For those who have faced catastrophic events causing the sky to fall in on their lives; cancer, divorce, unemployment, alcoholism, and addictions can have every bit the emotional and physical impact of gargantuan rocks coming out of one’s sky at 50,000 miles per hour. Powerlessness is a hard teacher. Like asteroids, these things often show up with no advance warning; we find ourselves walking about dazed, often struggling to ever regain our footing.

As the citizens of Chelyabinsk discovered, coming together made a grim situation very different, one in which people could start to live together, perhaps for the first time. Those coming out of the grim realities of addiction also discover they can live together in the community of recovery. The Russians learned how the warmth of community and shared effort can thaw the harshest Siberian winter. Those in recovery have long learned the warmth coming from shared recovery can melt the ebony coldness of addiction. They understand community allows them to do things they would never be able to do alone. Powerlessness of the individual is eclipsed by the power and strength of the community.

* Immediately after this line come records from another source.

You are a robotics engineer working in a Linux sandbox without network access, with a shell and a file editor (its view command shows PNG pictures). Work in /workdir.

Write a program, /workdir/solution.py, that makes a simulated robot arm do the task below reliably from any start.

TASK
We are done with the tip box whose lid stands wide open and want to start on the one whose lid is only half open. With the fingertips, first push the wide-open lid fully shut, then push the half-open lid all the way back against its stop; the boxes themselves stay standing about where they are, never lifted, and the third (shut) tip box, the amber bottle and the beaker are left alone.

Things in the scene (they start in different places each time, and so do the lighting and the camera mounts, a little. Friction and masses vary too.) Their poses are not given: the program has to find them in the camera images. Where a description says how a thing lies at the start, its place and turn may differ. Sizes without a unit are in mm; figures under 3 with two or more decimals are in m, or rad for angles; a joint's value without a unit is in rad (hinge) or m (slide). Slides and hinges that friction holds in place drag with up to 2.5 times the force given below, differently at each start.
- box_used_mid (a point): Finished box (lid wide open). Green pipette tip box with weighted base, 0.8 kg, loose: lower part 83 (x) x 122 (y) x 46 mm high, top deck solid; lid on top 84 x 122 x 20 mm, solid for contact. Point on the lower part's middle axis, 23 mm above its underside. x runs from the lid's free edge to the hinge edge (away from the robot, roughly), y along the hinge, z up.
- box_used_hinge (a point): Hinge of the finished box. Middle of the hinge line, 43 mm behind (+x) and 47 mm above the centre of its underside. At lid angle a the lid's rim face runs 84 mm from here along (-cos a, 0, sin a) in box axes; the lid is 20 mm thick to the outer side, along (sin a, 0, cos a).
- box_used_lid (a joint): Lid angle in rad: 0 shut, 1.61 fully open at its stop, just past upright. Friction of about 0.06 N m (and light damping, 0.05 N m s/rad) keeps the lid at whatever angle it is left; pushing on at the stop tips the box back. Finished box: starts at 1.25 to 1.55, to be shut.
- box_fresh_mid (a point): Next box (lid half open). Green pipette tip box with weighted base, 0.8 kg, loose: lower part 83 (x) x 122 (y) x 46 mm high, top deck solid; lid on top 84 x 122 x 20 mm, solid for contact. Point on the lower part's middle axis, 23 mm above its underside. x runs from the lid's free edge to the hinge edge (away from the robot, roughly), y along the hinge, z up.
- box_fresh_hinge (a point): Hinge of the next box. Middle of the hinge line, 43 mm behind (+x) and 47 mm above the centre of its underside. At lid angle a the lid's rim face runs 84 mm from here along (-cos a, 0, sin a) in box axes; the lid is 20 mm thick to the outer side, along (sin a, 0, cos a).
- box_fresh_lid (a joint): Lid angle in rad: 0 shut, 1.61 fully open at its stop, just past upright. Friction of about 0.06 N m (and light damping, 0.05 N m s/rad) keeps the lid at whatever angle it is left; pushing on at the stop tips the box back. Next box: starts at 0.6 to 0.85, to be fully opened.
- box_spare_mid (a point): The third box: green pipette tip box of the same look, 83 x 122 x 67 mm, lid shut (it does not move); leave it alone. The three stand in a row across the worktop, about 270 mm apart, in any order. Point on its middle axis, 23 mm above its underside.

Perhaps, there is something here to be learned by a nation of self-sufficient independent consumers who wonder why they feel so fragmented, isolated, lonely, and depressed. Perhaps we can learn a better way of living together without having to get in the head first by a big rock.

Two are better than one; because they have a good reward for their labour. For if they fall, the one will lift up his fellow: but woe to him that is alone when he falleth; for he hath not another to help him up. Again, if two lie together, then they have heat: but how can one be warm alone? And if one prevail against him, two shall withstand him; and a threefold cord is not quickly broken.